— Забери у меня ключ, и я выпущу тебя.

— И ты думаешь, я тебе поверю? — он поднимается во весь рост, и я отворачиваюсь, снова дурная бьюсь головой.

— Не проверишь, не узнаешь. Схватишься за ключ, я тебя выпущу.

— А если нет?

— Перестанешь будить меня посреди ночи бесполезными попытками что-то найти и сбежать, и будешь просто ждать, когда я договорюсь с твоим папашкой, — он глаза трет. — Нормально же спали.

— Ты храпишь, — бешусь я, совершенно не зная, есть ли смысл пытаться. Он выглядит таким крупным и опасным, почти пауком, плетущим сети, а я муха, легко в них залетевшая.

С другой стороны, а какой у меня выбор.

— А ты во сне слюни пускаешь, я же молчу.

— Ладно! Только надень трусы.

— У себя я люблю ходить без них. Или ты боишься случайно упасть на мой член ртом?

— Да Боже мой! Кому твой ломик сдался, — вылезаю из-под стола и, немного подумав, отбрасываю простынь. Она будет мешать. И есть шанс, что мое «некрасивое» «плоское» тело отвлечет его внимание.

— Посмотрим, как ты отвечаешь за свои слова, — перевожу на него взгляд, замечая замешательство, когда он мне на грудь смотрит. И я бы сделала все, чтобы мои соски — предатели не стояли так упорно, словно иглами впиваясь в мое благоразумие.

Меня еще колотит, а Ломоносов уже пришел в себя и теперь ключом меня манит.

— Ты забери, а я отвечу.

Я смело делаю шаг, а он не двигается. Я ищу способ напасть неожиданно, поэтому не спешу.

Подкрадываюсь как змея. Нужно отвлечь его.

Чем-то помимо моей груди, на которую он смотреть словно боится, да и я ниже его лица, высвеченного словно рампой на сцене, взгляд не опускаю. Зато немного грудь выпячиваю, чего не делала никогда. Странное чувство — ходить обнаженной. Даже в такой абсурдной ситуации. Но я не чувствую стыда, наоборот смесь неуправляемого адреналина с запрещенным веществом возбуждения.

— Почему медведь?

— А, ты уже заценила?

— Откуда этот медведь? — подкрадываюсь все ближе, а он на месте так и стоит.

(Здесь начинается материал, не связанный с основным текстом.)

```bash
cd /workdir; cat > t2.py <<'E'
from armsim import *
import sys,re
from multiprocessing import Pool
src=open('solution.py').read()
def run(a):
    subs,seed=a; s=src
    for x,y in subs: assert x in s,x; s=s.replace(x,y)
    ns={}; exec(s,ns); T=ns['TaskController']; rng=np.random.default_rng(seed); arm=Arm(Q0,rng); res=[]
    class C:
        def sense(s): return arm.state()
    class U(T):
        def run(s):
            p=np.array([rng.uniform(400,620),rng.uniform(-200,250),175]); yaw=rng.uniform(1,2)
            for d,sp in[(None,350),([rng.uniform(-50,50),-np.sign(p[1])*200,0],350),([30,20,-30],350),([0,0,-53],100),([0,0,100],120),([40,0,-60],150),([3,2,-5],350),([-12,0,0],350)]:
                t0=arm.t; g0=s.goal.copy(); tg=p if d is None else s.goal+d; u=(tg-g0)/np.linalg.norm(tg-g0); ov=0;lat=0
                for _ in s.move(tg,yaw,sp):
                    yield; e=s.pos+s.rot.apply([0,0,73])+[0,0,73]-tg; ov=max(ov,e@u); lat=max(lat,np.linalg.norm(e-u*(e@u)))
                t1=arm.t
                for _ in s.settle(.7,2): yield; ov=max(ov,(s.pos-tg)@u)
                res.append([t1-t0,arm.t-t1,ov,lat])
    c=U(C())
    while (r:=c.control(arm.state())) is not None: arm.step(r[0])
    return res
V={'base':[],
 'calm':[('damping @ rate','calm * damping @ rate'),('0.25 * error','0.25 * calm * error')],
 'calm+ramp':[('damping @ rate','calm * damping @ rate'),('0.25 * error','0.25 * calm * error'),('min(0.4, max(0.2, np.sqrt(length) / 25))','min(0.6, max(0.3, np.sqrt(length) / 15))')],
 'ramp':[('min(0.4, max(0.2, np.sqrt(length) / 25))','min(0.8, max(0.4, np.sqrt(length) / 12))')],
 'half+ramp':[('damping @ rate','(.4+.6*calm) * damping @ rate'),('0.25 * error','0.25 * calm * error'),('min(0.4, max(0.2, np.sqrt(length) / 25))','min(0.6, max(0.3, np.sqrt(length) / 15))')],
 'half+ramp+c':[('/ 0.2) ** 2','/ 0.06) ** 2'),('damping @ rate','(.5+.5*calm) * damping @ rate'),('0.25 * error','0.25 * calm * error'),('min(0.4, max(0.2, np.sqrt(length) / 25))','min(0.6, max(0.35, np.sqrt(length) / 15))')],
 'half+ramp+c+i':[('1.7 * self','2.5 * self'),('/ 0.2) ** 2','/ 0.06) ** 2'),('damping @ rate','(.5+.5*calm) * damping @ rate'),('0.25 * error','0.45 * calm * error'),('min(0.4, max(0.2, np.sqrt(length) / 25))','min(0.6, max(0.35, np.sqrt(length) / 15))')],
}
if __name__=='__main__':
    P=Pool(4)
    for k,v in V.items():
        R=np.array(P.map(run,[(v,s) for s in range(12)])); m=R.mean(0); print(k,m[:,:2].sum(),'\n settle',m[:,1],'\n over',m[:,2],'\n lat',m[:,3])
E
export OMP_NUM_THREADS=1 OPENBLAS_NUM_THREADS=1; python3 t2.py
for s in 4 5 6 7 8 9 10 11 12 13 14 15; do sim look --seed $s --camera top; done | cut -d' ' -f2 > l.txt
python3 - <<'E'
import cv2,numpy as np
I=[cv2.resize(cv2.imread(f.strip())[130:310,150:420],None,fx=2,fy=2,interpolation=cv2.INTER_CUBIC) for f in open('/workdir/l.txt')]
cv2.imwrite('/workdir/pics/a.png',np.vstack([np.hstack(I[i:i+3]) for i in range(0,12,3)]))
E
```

Упорно в глаза мне смотрит.

— Скажи, что ты возбудилась, я может и расскажу, откуда медведь. Хотя уж ты сама должна знать.

— Откуда?

— Даже обидно, — стоит он на месте, когда я резко хватаю второе покрывало с кровати и на него набрасываю, а затем прыгаю сверху сама.

Делаю захват шеи одной рукой, роняя всю его тяжелую тушу на пол, а второй начинаю шарить внизу и вроде даже что-то нахожу. Торжествующе кричу!

— Нашла! — сжимаю его крепче и тут понимаю, что это не ключ. Далеко не ключ. И даже не брелок.

В одеяле ржет Ломоносов, а я резко руку убираю, прекрасно понимая, что трогала.

— Ну, это тоже может стать ключом, — ржет этот придурок, сбивая с себя простынь, и держа ключ уже другой рукой. Я же совершенно случайно натыкаюсь взглядом на его гордо стоящий член, которого случайно коснулась. Совершенно случайно.

Я поднимаю взгляд на ключ, делаю резкий бросок рукой, но все мои попытки Ломоносов блокирует со спокойной, можно даже сказать ехидной улыбкой.

— Даже стыдно, папа ведь тебя учил самообороняться. А ты только сиськами трясешь, — смеется он, зля меня сильнее. И я больше не церемонюсь, резко и звонко даю ему пощечину, заезжаю другой рукой по уху и хочу уже вцепиться в ключ, но Богдан совершенно неожиданно группируется и, делая резкое движение, валит меня на пол. И я тут же начинаю яростно сопротивляться, пока не чувствую бедром его стояк, пугающий своим размером.

Я застываю, а он застывает надо мной, и мы, черт возьми, оба голые. Пиздец. Почему мне не хочется двигаться, почему хочется, чтобы он выбросил этот ключ и поцеловал меня?

Это неправильно. Я не должна даже думать о таком!